Придя домой, я написал об этом Борису Полевому, который незадолго перед тем опубликовал в «Огоньке» очень заинтересованную, горячую статью о замечательном мордовском скульпторе Эрьзя, недавно вернувшемся из-за рубежа на родину. Статья Б.Полевого помогла сломать лед, образовавшийся почему-то вокруг Эрьзи и его замечательных деревянных скульптур. Я просил Б.Полевого посетить мастерскую Фалька и написать о нем. Полевой ответил мне тут же сердечным письмом, в котором сообщил, что в ближайшие дни он едет за границу, а вернувшись, обязательно исполнит мою просьбу.

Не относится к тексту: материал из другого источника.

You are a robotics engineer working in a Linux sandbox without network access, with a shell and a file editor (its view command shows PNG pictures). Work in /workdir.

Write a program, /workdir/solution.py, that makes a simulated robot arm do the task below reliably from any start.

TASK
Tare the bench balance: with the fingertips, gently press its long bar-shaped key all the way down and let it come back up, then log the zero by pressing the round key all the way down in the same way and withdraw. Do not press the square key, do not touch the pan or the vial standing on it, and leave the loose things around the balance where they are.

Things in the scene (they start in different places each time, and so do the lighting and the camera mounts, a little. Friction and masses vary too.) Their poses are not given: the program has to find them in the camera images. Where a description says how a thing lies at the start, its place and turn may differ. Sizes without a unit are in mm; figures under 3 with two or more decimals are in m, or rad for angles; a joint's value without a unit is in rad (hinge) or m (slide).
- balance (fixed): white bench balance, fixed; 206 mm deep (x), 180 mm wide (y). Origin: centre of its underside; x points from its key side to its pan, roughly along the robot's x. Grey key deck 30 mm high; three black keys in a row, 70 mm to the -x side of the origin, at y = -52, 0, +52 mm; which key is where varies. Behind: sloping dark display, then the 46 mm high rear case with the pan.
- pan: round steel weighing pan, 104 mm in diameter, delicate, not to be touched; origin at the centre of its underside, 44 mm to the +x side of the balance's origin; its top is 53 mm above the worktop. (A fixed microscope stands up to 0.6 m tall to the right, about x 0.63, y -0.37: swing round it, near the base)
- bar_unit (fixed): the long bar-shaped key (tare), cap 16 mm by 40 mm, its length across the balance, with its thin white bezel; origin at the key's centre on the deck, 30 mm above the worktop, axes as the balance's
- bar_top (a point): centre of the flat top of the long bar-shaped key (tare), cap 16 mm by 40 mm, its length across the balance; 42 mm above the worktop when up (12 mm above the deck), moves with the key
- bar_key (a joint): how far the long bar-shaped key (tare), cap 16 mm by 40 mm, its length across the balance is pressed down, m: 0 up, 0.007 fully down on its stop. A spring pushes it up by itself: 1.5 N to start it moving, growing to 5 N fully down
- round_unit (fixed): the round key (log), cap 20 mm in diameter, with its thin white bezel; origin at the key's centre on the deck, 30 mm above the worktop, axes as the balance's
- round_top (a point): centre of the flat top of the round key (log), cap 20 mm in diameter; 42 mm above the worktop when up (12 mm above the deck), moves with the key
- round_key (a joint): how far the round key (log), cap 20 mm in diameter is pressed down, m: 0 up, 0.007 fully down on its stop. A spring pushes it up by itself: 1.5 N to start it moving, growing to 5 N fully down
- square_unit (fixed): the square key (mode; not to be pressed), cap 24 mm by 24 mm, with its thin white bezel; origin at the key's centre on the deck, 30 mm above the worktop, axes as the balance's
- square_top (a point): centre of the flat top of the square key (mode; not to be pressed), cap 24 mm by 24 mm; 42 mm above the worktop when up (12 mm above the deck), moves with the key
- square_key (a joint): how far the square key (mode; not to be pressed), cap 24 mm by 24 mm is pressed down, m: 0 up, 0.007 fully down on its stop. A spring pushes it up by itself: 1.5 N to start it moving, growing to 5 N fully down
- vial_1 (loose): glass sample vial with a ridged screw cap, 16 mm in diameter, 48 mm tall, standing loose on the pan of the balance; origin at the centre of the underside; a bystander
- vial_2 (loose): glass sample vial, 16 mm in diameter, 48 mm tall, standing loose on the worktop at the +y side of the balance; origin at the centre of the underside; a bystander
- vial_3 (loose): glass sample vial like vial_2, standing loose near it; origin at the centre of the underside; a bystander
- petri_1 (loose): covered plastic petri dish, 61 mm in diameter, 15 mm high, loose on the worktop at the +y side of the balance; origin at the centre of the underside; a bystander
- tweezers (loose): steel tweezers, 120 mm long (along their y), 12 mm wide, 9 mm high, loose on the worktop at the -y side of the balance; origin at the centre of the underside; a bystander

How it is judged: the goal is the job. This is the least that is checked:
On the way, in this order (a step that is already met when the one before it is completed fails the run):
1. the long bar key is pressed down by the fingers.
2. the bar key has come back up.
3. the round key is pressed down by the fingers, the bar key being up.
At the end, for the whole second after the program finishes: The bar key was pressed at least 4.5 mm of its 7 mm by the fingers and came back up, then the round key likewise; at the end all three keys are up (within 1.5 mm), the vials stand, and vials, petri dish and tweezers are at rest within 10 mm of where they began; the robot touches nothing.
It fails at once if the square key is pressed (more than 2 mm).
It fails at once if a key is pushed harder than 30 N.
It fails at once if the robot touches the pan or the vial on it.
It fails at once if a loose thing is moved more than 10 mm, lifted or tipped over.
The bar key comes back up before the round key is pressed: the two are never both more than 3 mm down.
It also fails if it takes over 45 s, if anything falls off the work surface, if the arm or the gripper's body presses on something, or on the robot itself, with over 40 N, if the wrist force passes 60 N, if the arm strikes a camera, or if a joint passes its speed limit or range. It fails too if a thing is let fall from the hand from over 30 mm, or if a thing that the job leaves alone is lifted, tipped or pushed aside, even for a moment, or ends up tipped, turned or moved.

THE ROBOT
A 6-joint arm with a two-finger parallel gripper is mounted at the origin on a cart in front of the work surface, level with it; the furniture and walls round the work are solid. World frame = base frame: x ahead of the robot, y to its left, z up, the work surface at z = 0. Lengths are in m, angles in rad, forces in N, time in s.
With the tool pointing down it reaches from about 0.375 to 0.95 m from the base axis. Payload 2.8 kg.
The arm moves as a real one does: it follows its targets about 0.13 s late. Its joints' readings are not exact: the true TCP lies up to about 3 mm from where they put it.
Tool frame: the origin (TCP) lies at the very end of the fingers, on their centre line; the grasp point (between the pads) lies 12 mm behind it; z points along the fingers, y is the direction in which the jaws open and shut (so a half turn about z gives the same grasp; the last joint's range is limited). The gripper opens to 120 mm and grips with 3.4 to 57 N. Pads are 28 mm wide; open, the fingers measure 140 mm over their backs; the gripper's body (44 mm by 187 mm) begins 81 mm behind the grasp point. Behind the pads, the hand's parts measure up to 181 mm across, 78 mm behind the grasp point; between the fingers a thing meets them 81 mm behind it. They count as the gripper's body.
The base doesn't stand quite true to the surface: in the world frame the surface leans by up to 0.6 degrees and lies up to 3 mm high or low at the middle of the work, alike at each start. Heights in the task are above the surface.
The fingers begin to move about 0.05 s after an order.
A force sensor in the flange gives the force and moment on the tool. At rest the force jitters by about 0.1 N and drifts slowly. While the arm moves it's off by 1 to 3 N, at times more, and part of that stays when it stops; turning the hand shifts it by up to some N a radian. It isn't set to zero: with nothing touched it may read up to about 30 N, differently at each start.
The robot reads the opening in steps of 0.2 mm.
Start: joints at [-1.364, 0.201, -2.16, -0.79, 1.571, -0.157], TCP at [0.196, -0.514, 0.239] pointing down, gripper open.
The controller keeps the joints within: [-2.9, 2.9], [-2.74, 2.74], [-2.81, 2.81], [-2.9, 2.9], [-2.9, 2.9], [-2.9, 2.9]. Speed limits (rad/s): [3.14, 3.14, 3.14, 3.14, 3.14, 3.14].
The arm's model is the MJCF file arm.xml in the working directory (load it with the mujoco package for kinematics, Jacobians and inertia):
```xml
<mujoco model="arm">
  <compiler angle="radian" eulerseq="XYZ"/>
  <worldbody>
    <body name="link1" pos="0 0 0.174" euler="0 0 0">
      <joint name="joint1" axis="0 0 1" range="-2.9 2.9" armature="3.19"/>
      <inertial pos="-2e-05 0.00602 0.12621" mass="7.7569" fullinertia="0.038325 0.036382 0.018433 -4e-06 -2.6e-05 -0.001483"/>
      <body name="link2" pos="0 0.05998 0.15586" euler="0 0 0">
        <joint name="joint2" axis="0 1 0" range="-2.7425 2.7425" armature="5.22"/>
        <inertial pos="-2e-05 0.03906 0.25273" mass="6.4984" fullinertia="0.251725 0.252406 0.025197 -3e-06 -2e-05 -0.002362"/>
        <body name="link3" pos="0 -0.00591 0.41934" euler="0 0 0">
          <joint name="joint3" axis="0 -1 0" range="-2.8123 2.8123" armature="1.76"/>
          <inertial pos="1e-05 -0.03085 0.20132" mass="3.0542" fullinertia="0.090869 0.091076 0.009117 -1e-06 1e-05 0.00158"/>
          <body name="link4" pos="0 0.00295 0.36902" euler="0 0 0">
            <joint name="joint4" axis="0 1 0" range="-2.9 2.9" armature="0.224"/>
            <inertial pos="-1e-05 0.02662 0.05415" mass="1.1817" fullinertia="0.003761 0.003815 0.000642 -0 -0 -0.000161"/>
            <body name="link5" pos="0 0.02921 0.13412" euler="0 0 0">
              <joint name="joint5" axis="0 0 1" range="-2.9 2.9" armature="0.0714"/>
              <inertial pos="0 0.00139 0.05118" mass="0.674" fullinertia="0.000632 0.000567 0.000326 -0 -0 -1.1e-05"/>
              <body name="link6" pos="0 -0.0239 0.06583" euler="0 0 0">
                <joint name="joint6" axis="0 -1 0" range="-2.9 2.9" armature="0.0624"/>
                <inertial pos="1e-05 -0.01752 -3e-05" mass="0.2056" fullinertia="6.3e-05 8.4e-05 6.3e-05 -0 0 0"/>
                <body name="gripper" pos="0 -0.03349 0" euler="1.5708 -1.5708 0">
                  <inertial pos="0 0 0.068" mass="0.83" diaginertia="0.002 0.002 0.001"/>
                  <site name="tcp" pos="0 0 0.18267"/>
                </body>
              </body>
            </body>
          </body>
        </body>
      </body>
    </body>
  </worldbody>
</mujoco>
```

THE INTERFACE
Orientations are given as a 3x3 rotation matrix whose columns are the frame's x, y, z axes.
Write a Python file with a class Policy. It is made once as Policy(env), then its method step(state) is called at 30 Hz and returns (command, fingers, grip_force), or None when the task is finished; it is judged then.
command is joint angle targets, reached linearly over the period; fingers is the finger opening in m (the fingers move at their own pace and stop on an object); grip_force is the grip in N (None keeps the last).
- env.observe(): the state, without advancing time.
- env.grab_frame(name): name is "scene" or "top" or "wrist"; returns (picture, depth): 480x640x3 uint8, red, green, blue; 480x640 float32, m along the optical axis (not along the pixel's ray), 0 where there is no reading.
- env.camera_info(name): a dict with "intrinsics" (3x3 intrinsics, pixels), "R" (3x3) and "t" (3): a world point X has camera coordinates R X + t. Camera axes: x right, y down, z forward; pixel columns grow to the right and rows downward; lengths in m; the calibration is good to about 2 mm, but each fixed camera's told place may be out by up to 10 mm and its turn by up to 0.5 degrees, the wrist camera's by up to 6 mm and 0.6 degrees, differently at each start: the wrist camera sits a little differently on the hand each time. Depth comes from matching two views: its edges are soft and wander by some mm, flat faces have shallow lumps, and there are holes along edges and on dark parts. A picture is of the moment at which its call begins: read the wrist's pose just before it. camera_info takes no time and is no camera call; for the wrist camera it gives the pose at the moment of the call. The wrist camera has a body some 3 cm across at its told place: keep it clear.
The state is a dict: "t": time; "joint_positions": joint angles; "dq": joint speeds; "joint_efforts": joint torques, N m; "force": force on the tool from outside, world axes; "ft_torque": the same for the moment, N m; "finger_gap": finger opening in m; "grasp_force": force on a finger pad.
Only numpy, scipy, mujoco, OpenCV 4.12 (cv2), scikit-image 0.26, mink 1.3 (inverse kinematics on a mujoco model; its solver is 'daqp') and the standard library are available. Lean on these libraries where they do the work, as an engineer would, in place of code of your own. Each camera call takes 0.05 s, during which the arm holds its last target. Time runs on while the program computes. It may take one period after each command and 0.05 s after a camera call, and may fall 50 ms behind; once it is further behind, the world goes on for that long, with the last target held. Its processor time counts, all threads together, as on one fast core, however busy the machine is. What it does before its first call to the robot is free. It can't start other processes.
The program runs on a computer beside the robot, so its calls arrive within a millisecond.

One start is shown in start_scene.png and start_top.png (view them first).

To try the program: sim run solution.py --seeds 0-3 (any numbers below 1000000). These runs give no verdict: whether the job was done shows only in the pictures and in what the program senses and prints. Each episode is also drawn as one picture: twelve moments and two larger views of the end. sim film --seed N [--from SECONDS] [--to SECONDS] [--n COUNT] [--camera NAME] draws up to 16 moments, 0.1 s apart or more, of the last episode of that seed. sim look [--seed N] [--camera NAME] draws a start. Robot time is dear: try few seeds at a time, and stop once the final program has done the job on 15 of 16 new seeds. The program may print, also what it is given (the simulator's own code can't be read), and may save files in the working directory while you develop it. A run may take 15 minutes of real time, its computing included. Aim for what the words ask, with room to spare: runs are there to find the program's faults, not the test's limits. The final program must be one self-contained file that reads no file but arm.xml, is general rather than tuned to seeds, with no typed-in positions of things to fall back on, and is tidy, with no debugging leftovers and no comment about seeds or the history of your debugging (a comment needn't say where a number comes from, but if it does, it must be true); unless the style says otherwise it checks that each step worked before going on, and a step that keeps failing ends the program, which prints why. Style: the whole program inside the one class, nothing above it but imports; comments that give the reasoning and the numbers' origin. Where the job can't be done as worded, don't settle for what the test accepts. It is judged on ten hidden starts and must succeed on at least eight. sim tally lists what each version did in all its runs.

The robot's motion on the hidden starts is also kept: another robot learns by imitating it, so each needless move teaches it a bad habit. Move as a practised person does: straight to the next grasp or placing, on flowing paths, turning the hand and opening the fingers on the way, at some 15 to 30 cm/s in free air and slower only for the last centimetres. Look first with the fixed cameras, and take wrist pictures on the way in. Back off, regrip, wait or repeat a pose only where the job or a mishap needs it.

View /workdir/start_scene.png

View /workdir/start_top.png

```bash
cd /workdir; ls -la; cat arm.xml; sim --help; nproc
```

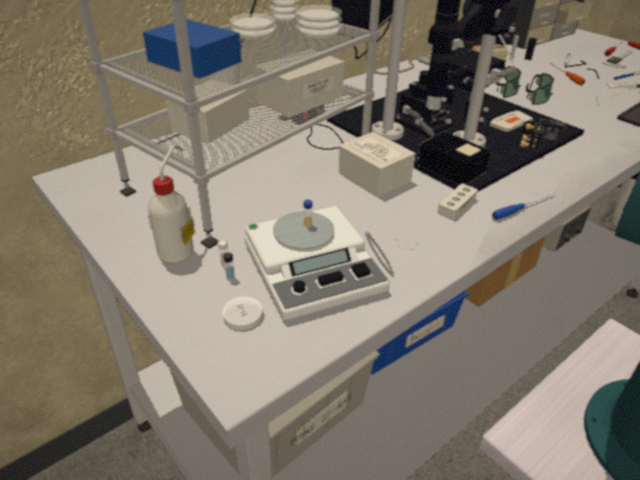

Прошло еще немало времени, и я узнал, что в выставочном помещении МОСХ возле Патриарших прудов открыта наконец-то выставка Р.Фалька. Я, разумеется, поспешил туда. Нет, не здесь ее надо было устраивать. Тесное, узкое и слишком малое помещение годилось разве для какого-нибудь молодого художника, успевшего написать десятка два картин и этюдов. Но Фальк! Стены были увешаны плотно, но не вместили, вероятно, и десятой части сделанного им за свою жизнь. Освещение этого зала очень неровное, многие вещи проигрывали из-за того, что были повешены в неподходящих местах. На открытие пришло много народу, толкотня страшная, смотреть трудно, только остановишься перед каким-нибудь полотном, а между тобою и им всовывается чья-то спина и голова, да еще потом зритель наклоняется вплотную к картине, чтобы прочесть надпись на этикетке. Не смотрение, а одно расстройство.

Но мне было радостно снова увидеть и портрет жены художника, и портрет Ксении Некрасовой, и среднеазиатские пейзажи, и улички подмосковных городков. И тут же на отличном месте я увидел изумительный натюрморт с красным, брусничного тона, фарфоровым горшочком и деревянной черной африканской скульптурой.

Этот натюрморт буквально врезался мне в память.

Я знаю, что Фальк многие годы жил трудно, лишь иногда некоторые писатели и деятели искусства покупали у него картины, украшая ими свою жизнь. Но не всем это по карману. Не будем скрывать правду: Фальк вынужден был годами жить лишь на заработок жены — преподавательницы иностранных языков, — тратя последние деньги на покупку холстов, рам, красок. А в его мастерской хранились и ждали зрителей и покупателей десятки превосходных работ.

Я с радостью увидел, что на открытие выставки приехал Илья Эренбург, понимавший и ценивший искусство Фалька: знаю, что в его доме есть полотна Роберта Рафаиловича, что Эренбург, как мог, поддерживал его. Илья Григорьевич неторопливо обошел зал, смотрел картины, подошел к Ангелине Васильевне. Но самого Фалька, к глубокому огорчению его знакомых и друзей, на выставке не было. Он так ее ждал, так к ней готовился, а тут вдруг заболел, и его положили в больницу. Через короткое время до меня дошла весть, художник умер.

К счастью для него, он не дожил до самой злой шутки, которую сыграла с ним судьба.

Уже после смерти Фалька в Манеже была устроена выставка, организаторы которой хотели представить развитие живописи и скульптуры за все годы советской власти, показать представителей всех школ и направлений. Выставка была необычайно интересна и поучительна, на ней появились работы, которые многие годы сохранялись в запасниках и не видели света выставочных зал или стали достоянием частных коллекций. Здесь были искания, заблуждения и достижения огромной плеяды советских художников. К сожалению, Фальк был представлен не самыми удачными из его работ, и, вероятно, будь он жив, он бы не выставил здесь ту обнаженную женскую фигуру, которая вызвала такое резкое осуждение со стороны тогдашнего главы правительства. Имя Фалька подверглось, в который раз, — незаслуженной и некомпетентной критике.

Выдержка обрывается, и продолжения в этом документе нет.